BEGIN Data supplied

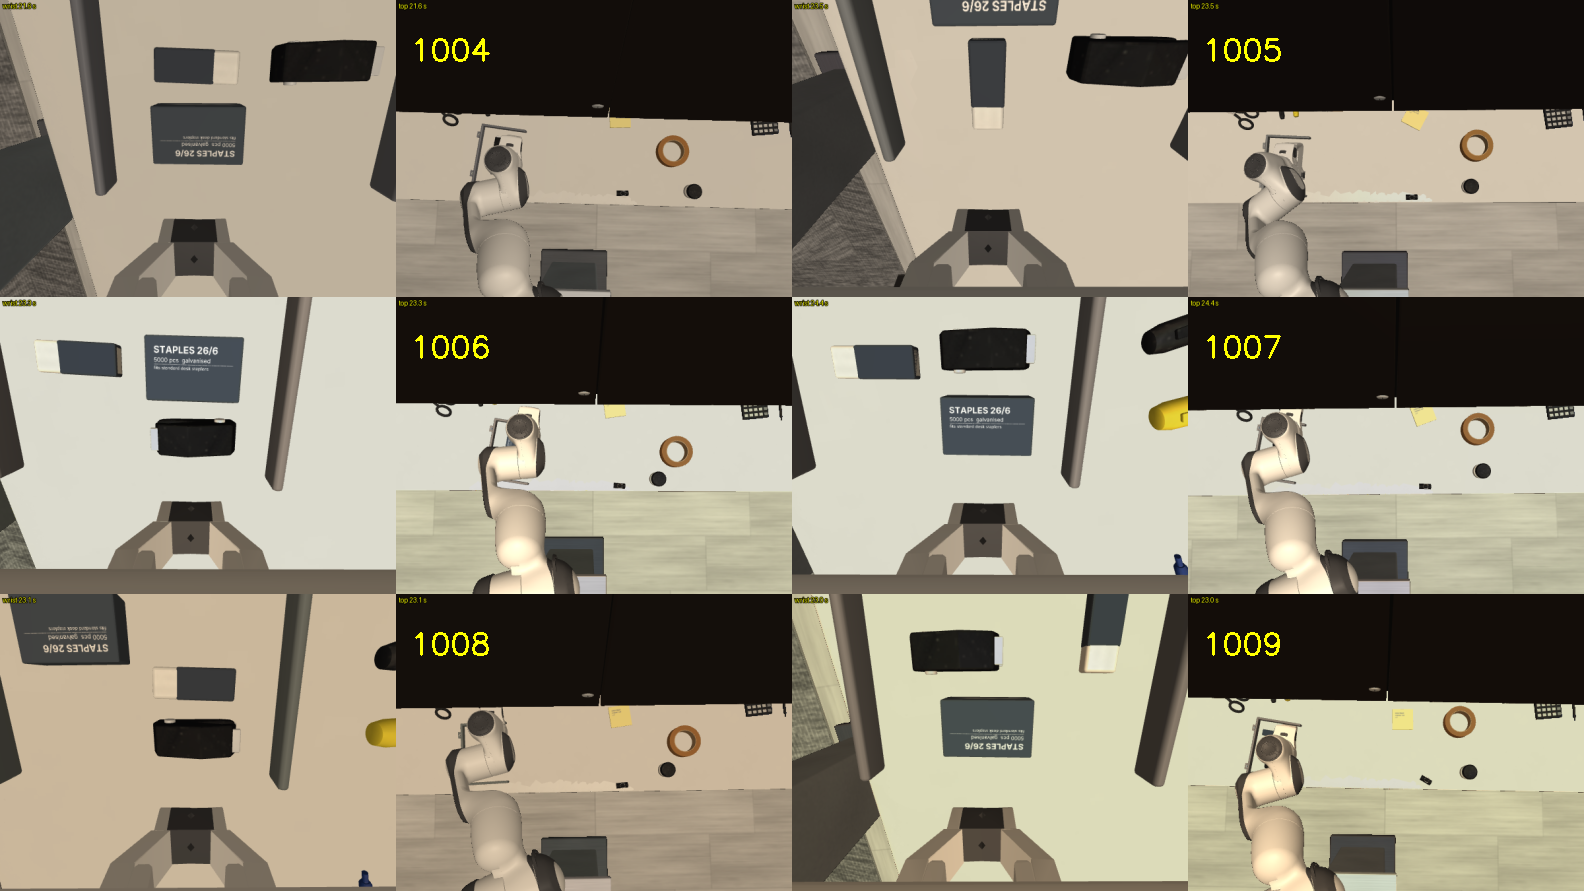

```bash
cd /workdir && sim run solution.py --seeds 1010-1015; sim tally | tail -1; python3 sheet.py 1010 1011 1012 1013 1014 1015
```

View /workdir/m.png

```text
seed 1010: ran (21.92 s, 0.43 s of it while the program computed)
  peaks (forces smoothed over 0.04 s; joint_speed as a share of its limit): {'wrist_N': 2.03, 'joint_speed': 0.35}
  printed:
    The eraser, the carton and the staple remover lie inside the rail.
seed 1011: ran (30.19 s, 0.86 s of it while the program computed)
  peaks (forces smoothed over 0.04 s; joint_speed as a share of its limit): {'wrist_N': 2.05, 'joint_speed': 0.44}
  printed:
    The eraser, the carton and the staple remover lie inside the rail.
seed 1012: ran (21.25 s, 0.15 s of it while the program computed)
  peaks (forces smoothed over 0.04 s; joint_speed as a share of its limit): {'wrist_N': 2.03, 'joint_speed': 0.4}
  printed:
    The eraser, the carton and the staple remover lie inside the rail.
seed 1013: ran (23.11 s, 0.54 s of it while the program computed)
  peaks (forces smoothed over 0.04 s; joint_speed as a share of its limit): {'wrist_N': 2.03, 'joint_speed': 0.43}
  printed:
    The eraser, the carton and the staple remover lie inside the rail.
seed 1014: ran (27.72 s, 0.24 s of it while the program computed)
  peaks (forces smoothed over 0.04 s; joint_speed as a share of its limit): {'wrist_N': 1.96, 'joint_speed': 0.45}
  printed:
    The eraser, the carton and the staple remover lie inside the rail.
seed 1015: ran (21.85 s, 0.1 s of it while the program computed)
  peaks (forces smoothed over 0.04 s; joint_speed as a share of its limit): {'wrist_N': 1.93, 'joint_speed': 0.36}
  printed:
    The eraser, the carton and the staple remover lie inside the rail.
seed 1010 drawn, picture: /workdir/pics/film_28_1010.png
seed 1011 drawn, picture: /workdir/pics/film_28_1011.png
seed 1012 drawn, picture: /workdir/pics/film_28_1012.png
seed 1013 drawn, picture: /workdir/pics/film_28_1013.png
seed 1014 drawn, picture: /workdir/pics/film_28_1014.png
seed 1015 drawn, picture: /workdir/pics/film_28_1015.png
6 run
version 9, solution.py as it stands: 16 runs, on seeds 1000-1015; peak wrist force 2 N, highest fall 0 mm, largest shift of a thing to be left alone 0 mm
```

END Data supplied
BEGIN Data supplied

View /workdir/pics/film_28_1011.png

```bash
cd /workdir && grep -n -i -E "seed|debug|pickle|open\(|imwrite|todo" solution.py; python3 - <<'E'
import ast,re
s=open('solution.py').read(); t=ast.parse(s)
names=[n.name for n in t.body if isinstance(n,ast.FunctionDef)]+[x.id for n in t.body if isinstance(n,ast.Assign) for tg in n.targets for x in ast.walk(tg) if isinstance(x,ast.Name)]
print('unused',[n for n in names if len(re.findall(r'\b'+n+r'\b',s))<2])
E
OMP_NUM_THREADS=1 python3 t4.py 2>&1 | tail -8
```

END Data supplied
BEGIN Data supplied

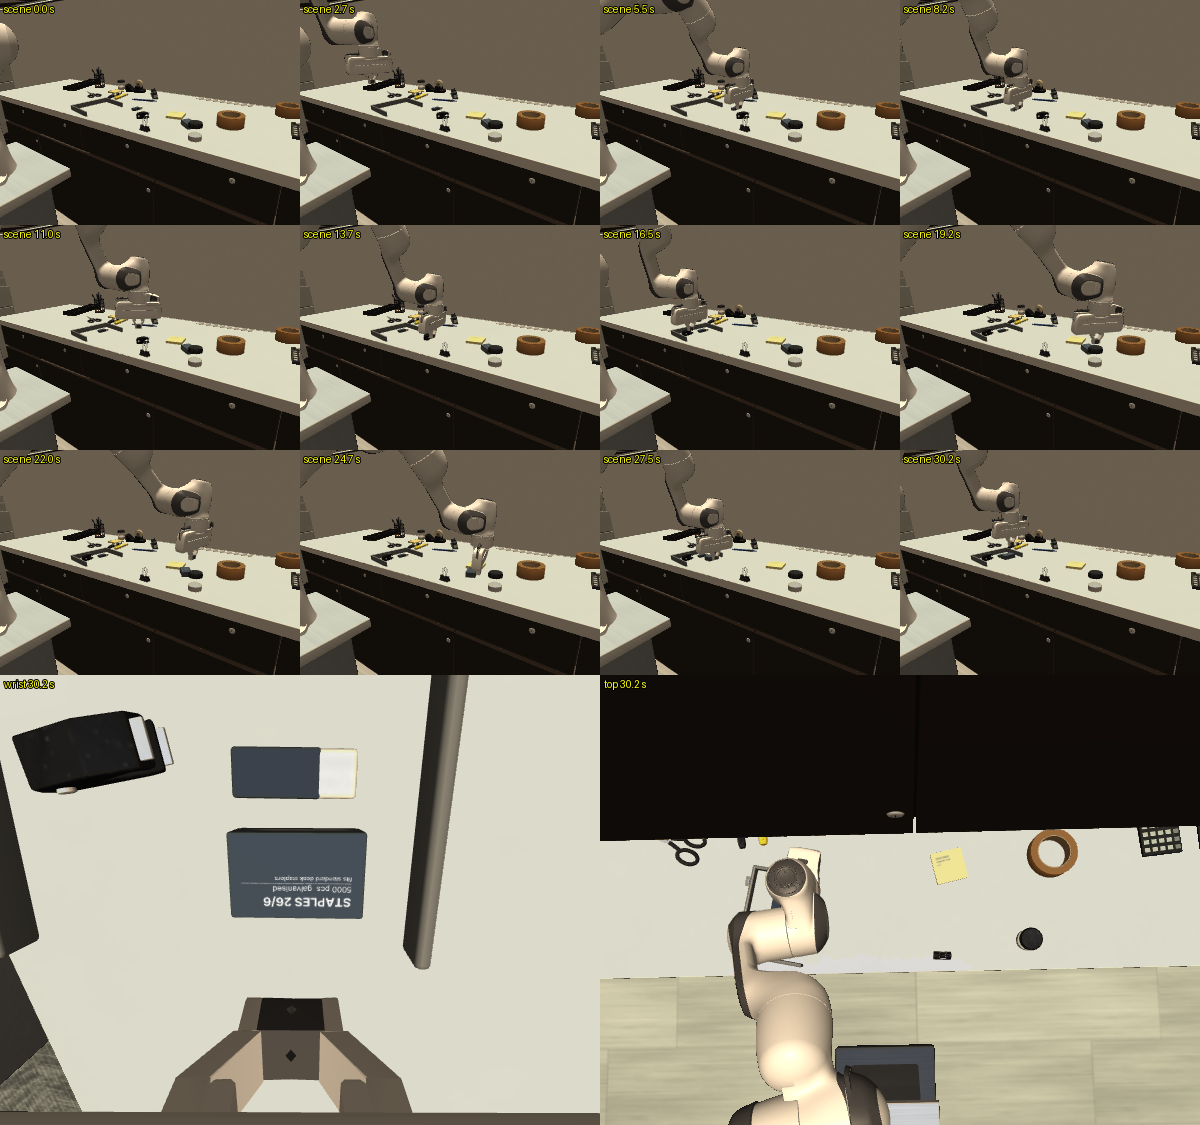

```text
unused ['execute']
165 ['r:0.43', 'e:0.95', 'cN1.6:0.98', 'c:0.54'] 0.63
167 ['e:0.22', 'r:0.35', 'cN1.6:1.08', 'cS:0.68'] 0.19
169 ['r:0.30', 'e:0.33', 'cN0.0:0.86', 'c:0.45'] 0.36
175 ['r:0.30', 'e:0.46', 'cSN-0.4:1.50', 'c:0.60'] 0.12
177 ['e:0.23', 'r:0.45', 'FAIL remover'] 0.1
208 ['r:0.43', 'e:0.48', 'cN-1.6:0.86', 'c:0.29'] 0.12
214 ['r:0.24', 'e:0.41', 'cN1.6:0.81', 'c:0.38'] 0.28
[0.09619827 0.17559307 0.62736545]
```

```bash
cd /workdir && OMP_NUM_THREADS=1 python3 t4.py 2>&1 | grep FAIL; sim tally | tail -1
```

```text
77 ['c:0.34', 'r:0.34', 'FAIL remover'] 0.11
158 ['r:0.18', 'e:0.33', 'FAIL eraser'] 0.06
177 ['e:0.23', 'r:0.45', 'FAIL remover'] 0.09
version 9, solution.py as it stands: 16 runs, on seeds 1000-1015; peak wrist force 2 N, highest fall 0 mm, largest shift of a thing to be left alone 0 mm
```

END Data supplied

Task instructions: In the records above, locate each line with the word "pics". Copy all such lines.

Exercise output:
seed 1010 drawn, picture: /workdir/pics/film_28_1010.png
seed 1011 drawn, picture: /workdir/pics/film_28_1011.png
seed 1012 drawn, picture: /workdir/pics/film_28_1012.png
seed 1013 drawn, picture: /workdir/pics/film_28_1013.png
seed 1014 drawn, picture: /workdir/pics/film_28_1014.png
seed 1015 drawn, picture: /workdir/pics/film_28_1015.png
View /workdir/pics/film_28_1011.png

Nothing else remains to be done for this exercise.